La communauté de Madrid fait face lundi à sa première grève éducative générale des 12 dernières années, qui sont appelées étudiants, enseignants et personnel de l'administration et des services des enfants aux universités avant la « progression du processus de démantèlement » de l'éducation publique et des « attaques du gouvernement d'Isabel Díaz Ayuso », selon le skmons. Dans le cadre de la devise, cette grève éducative générale, qui n'a pas été convoquée dans la région depuis 2013, a l'intention d'être «historique» malgré le fait que les syndicats de concession sont minoritaires «CNGT, CNT, STEM, la solidarité de travail et moins d'enseignement – et pourraient être amplifiés dans les universités pour le rejet de la nouvelle loi régionale qui, selon eux,« réduira le financement de l'Université et l'autonomie ».
Dans l'environnement se trouve le strip et desserrer que la communauté éducative a maintenu avec le ministère de l'Éducation, des Sciences et des universités, à la fois dans la négociation de la descente des heures d'enseignement et des améliorations de rémunération pour les enseignants de l'éducation obligatoire et pour le financement des six universités publiques de la communauté de Madrid (comptutense, autonome, Carlos III, polytechnique, Rey Juan Carlos et Alcalá).
Dans les cycles non universitaires, la plate-forme d'enseignement la moindre appelle la grève ce lundi et ce mardi pour le «mécontentement» avec l'accord signé par le ministère de l'Éducation et les syndicats de la table sectorielle – CC OO, ANPE, CSIF et UGT – qui ont accepté «quelques miettes» qui, comme ils le disent, rejettent la moitié des enseignants consultés dans le référendum.
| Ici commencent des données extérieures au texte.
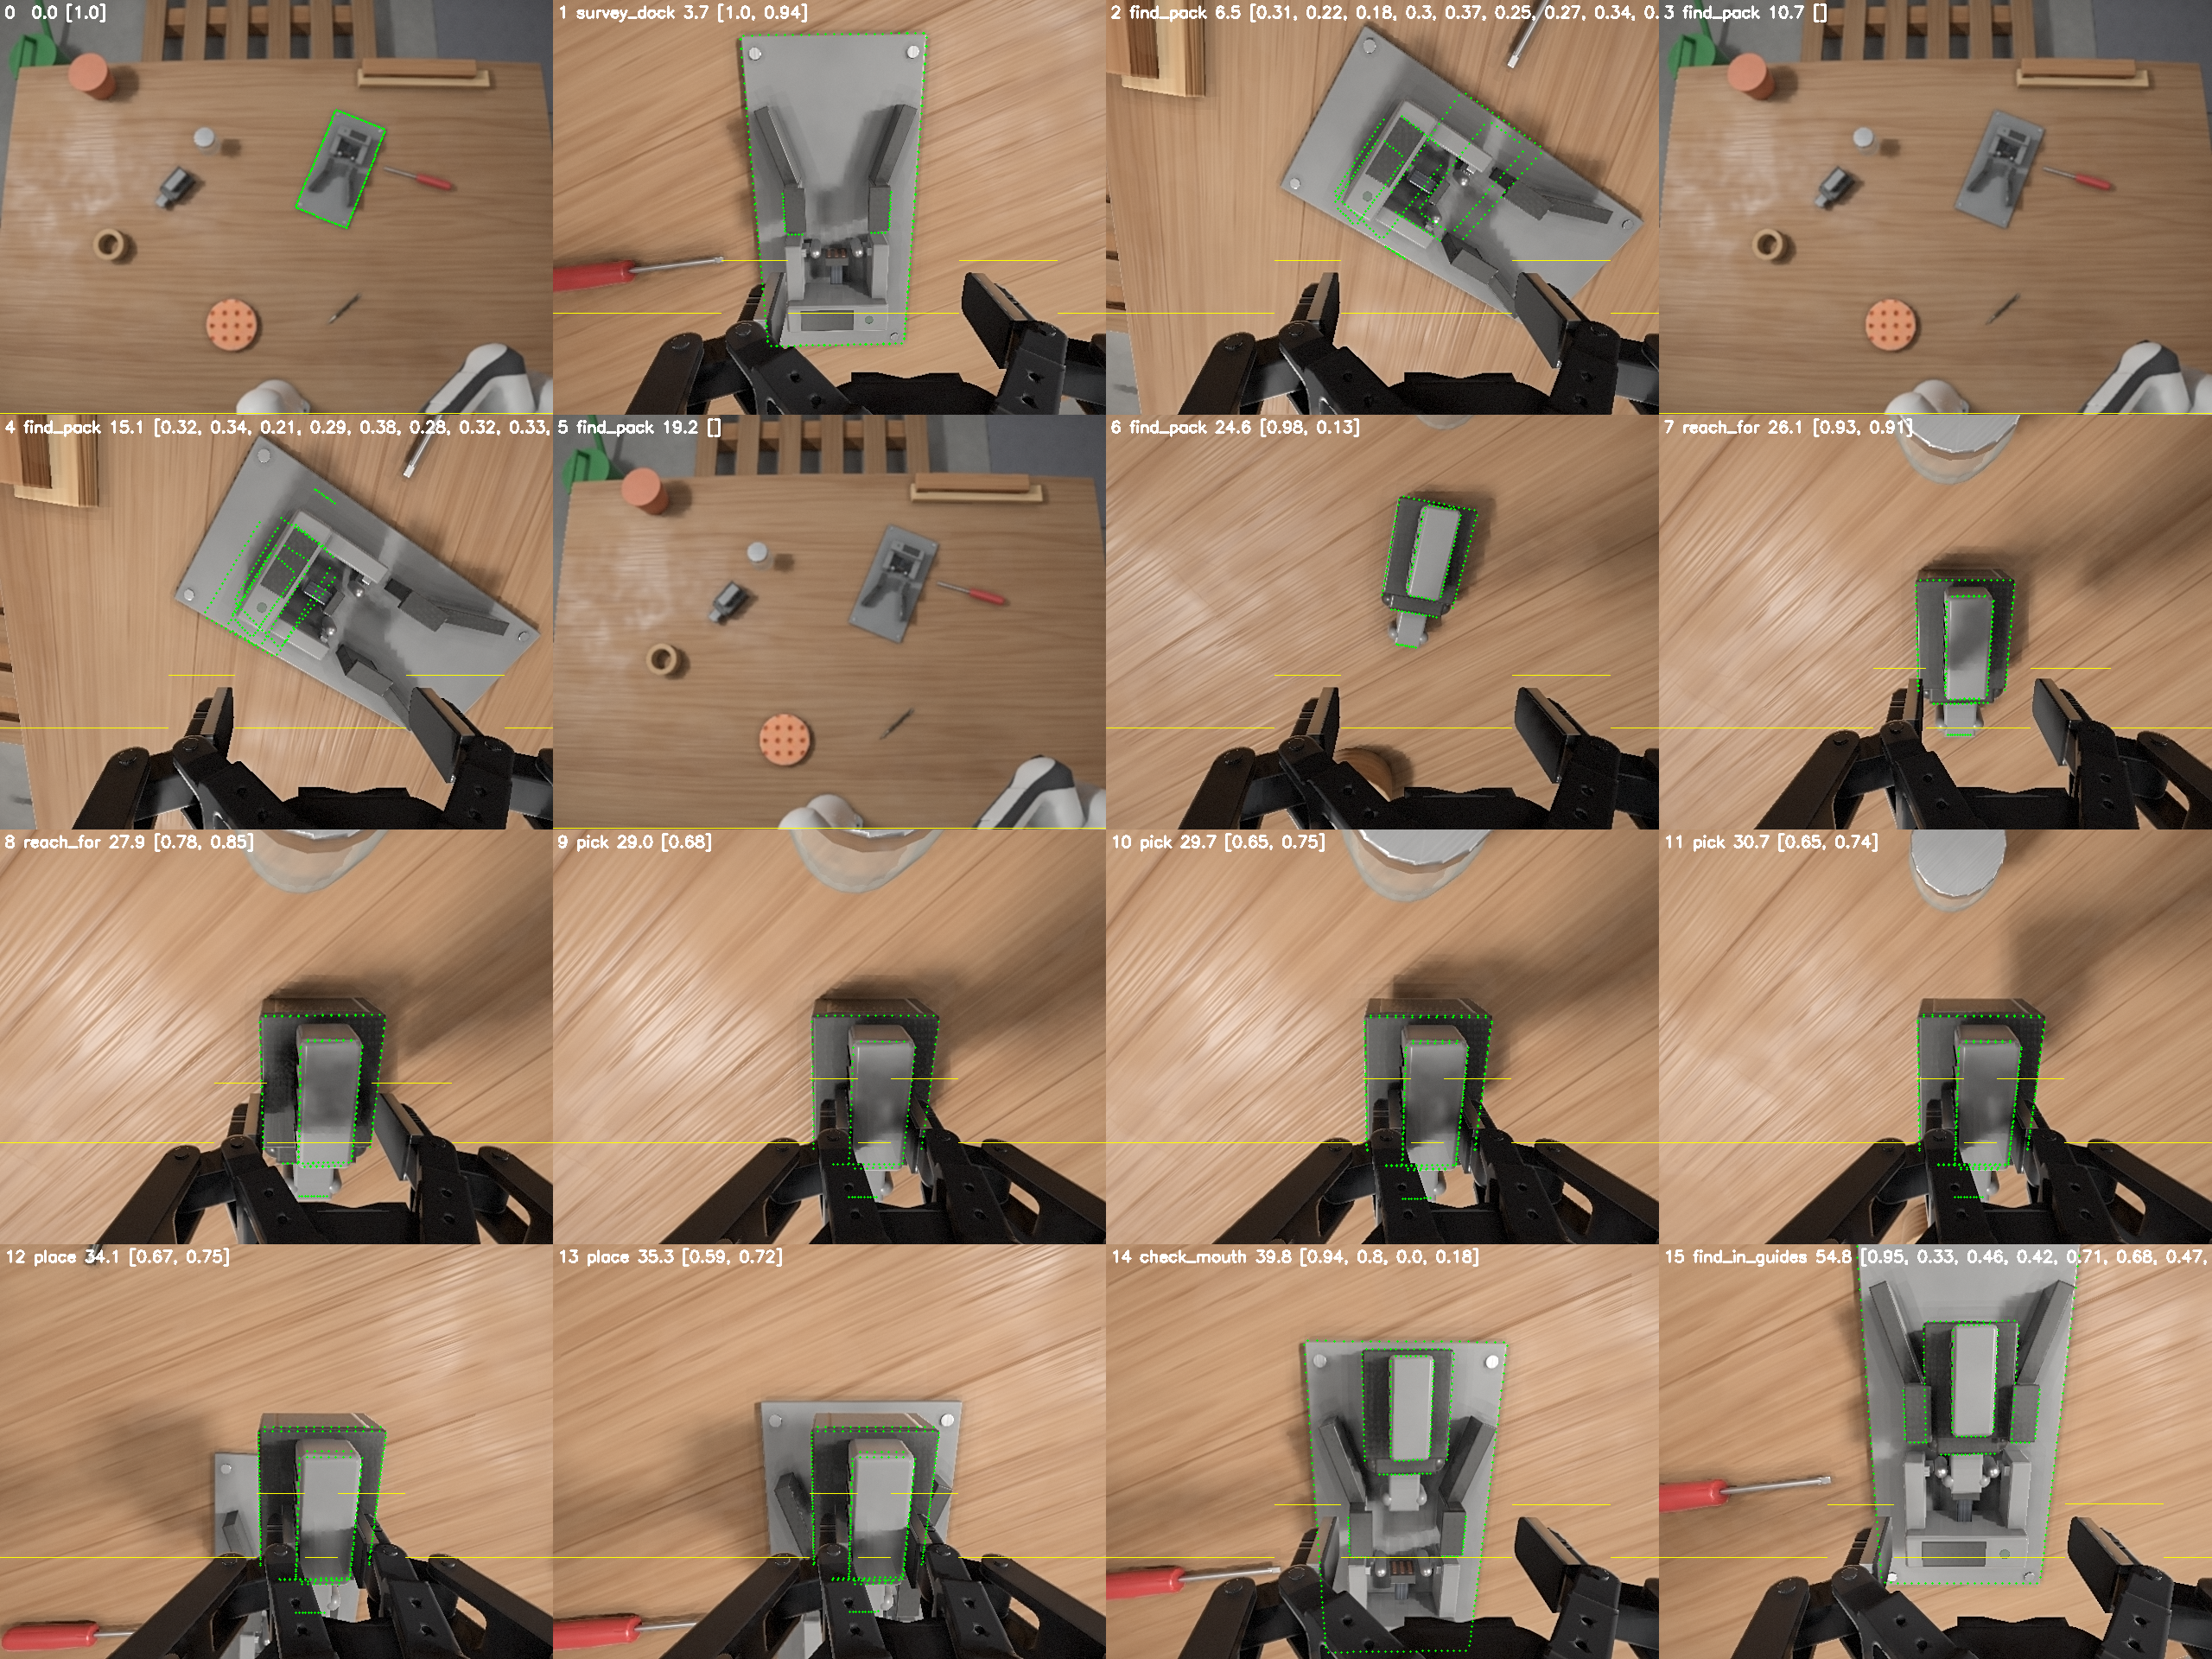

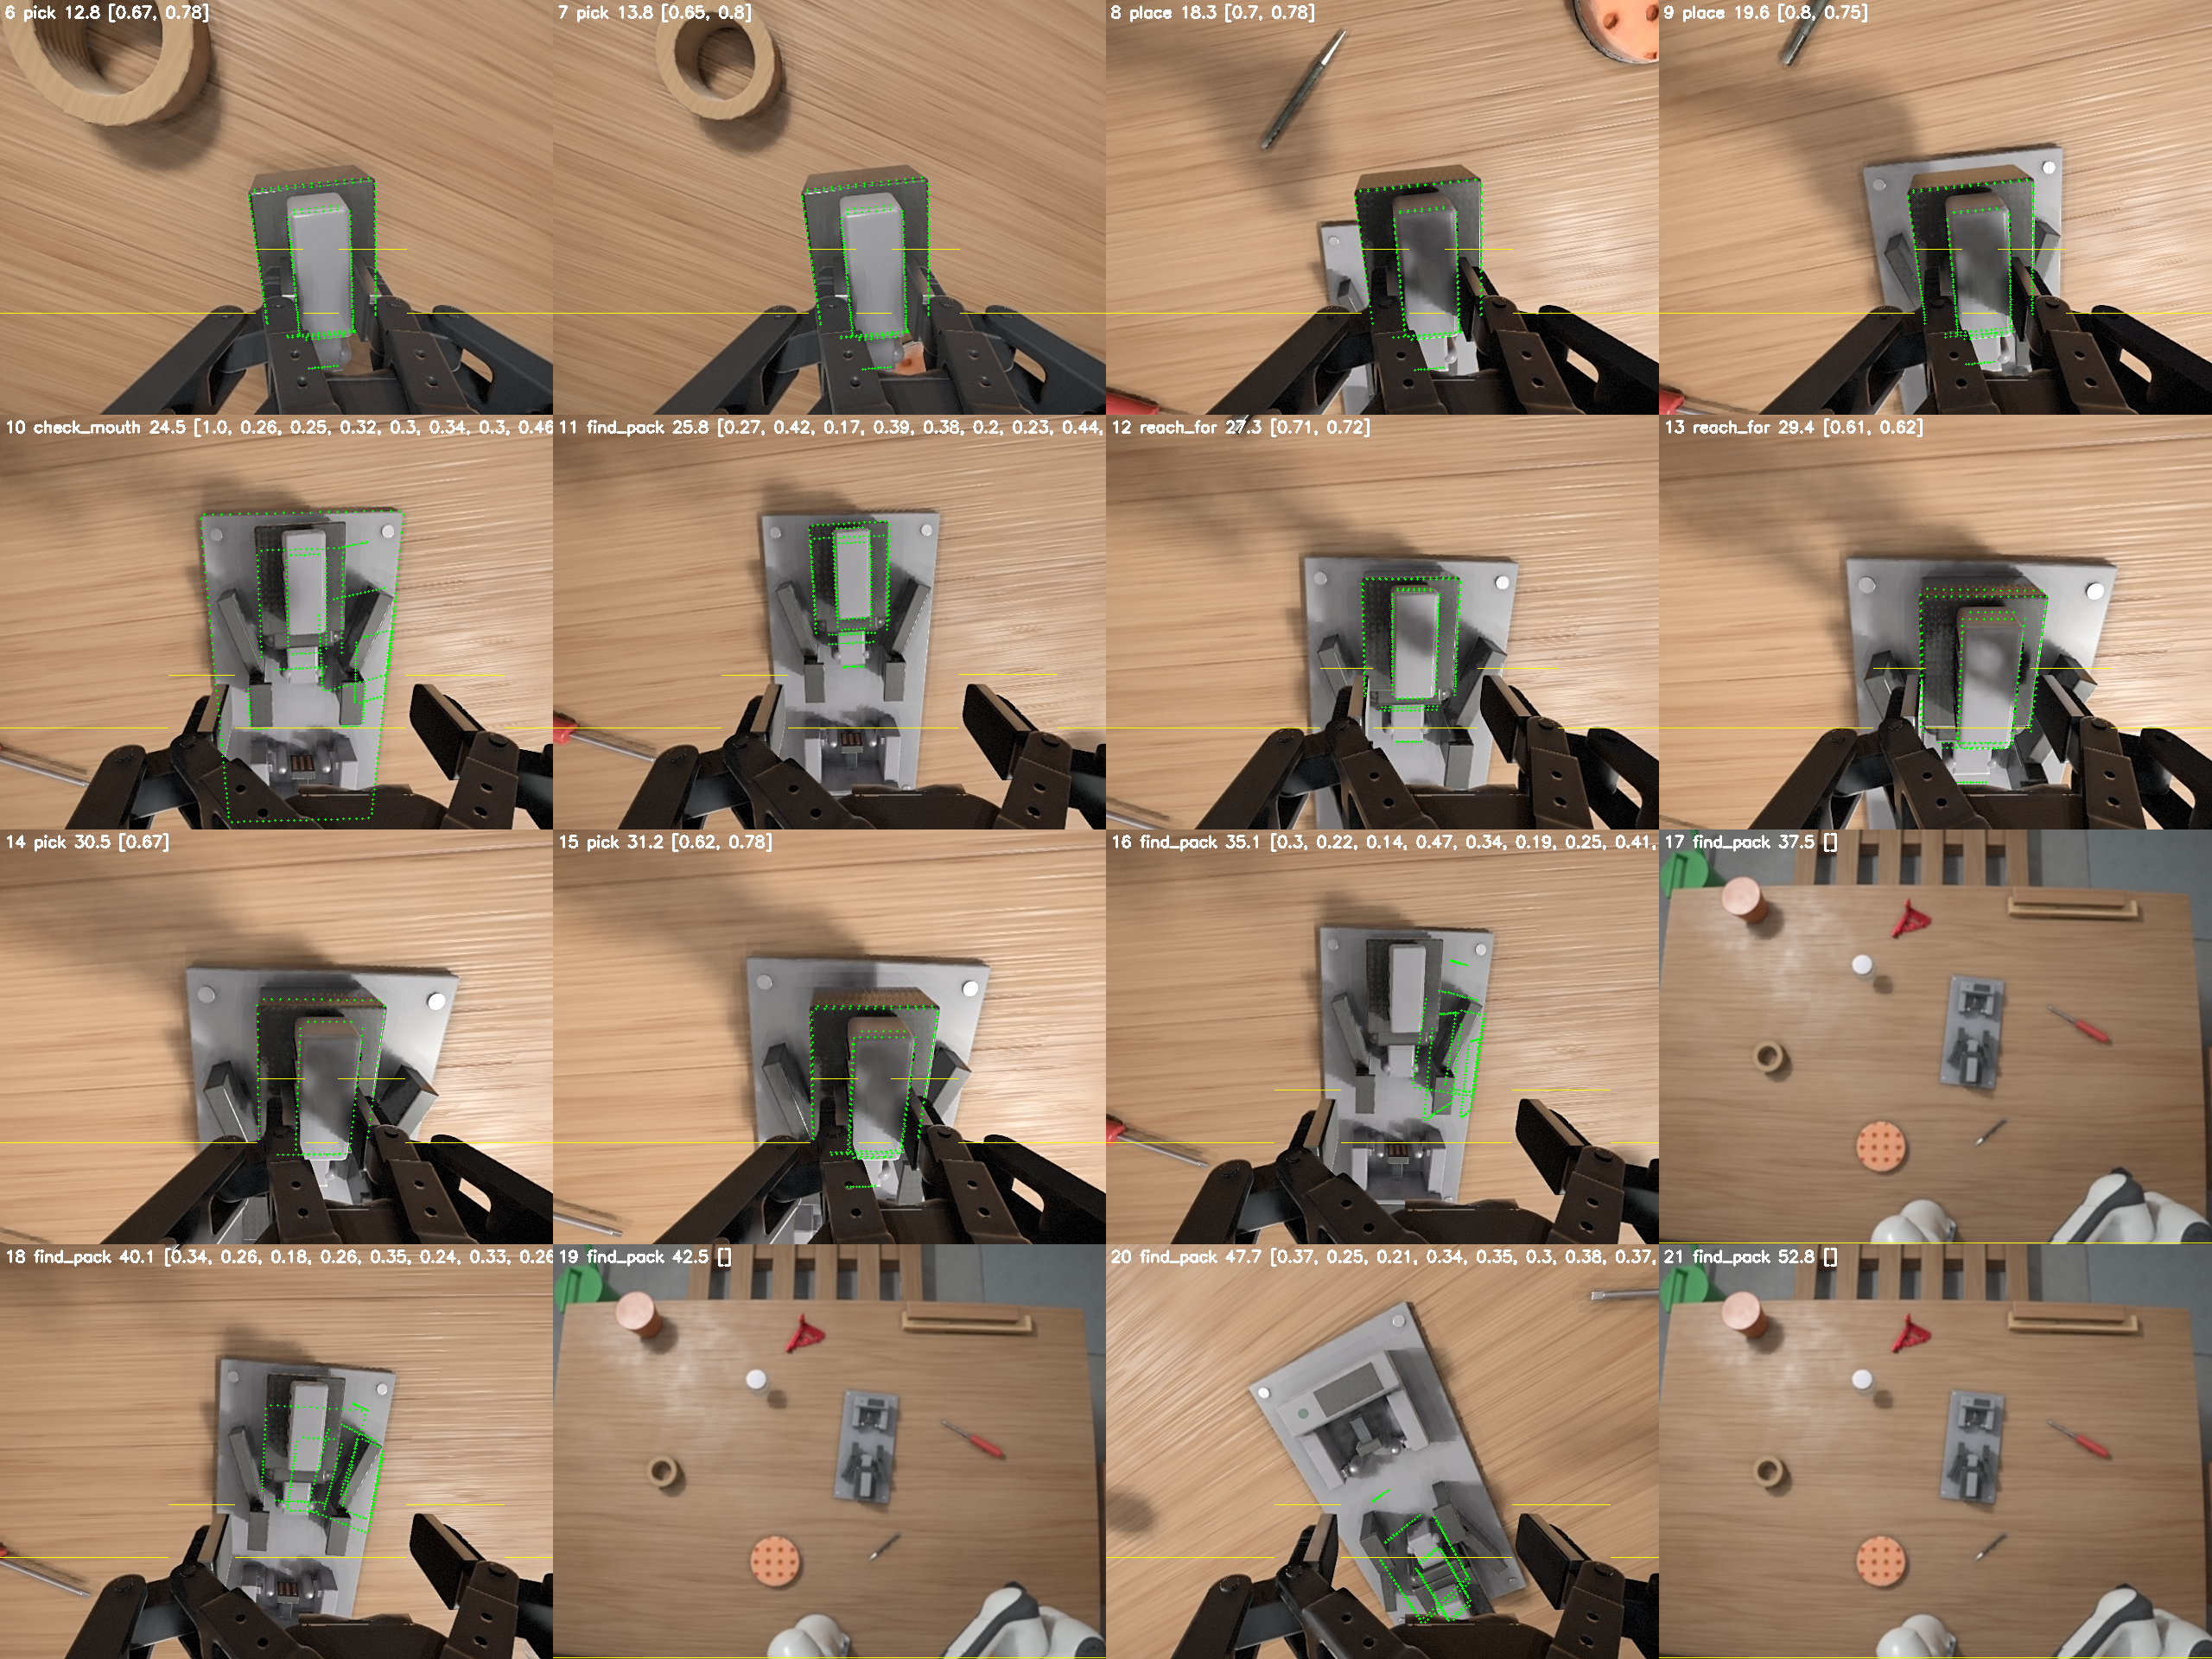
Ce L'accord passe de 20 à 19 heures d'enseignement des enseignants au lycée À partir du 18 septembre dans le cours 2028/29. Au-delà, moins d'enseignement exige des «taux de ratio» à tous les niveaux, la «réduction des heures scolaires en primaire», une plus grande attention à la diversité et la fin de la «ségrégation croissante».
Aux demandes de l'université a été ajoutée vendredi CC OO, qui a étiqueté la situation de « l'étranglement du budget » et a apporté son soutien à la mobilisation lundi. « Les universités indépendantes sont maintenues pendant plus de 15 ans et les conduisent à une situation de détérioration qui met en danger leur fonctionnement normal », a-t-il déclaré dans un communiqué.
D'un autre côté, pour le conseiller en éducation de Madrid, Emilio Vicana, « il n'y a aucune raison » pour cette grève et il est « malheureux d'utiliser l'éducation à des fins politiques ». En plus de signer récemment un accord secteur avec les grands syndicats universitaires, le ministère « travaille déjà avec les recteurs des universités publiques pour créer un modèle de financement ».
Parmi les universités, la Complutense (UCM) est la seule à avoir convenu de services minimaux pour garantir l'accès aux « espaces et bâtiments » sur le campus Moncloa et Somosaguas à ceux qui décident « librement pas le secondaire de la grève ». C'est l'université où plus de doyens ont exprimé leur soutien à la grève, au moins 15.
À 18h00, une manifestation unitaire entre les cycles non universitaires et les étudiants universitaires partira d'Atocha à Sol, convoqué par une vingtaine d'organisations, entre syndicats, groupes d'étudiants et enseignants. Ce sera la deuxième démonstration de l'année qui reliera tous les niveaux d'éducation, après celui qui s'est tenu le 23 février, au cours duquel 25 000 personnes ont participé, selon la délégation du gouvernement.
La nuit, il y aura un confinement autonome, le troisième depuis le 7 avril, lorsque 400 étudiants se sont enfermés dans la compluntense, en plus d'environ 90 personnes à Carlos III jeudi dernier. Lors de la Faculté des sciences physiques de l'UCM, une murale a été déployée sur la façade pour exiger une «université publique avec des investissements dans la qualité».
Les mobilisations répondent à « deux raisons fondamentales: la suffocation économique des universités et l'attaque frontale » que la loi des enseignements supérieurs (lesuc) signifiera, dont jusqu'à présent un seul projet est connu et que le gouvernement régional négocie avec les recteurs.
Le projet provoque une «préoccupation» sur le campus, dit Uam par le public. La réduction du financement public à 70% forces universités pour obtenir les 30% restantes des sources externes telles que les «fonds d'investissement», augmentant le poids des entreprises dans les décisions des conseils sociaux qui peuvent nommer un vérificateur et «veto au budget» d'une université, ajoutent-ils.
La réglementation conjointe des enseignements supérieurs « brouille les études universitaires, leur traitement et leur nature différente ». Le partage des infrastructures des universités publiques pourrait être « rentable » par des infrastructures, qui sont sur-représentées avec la loi, selon UCM par le public.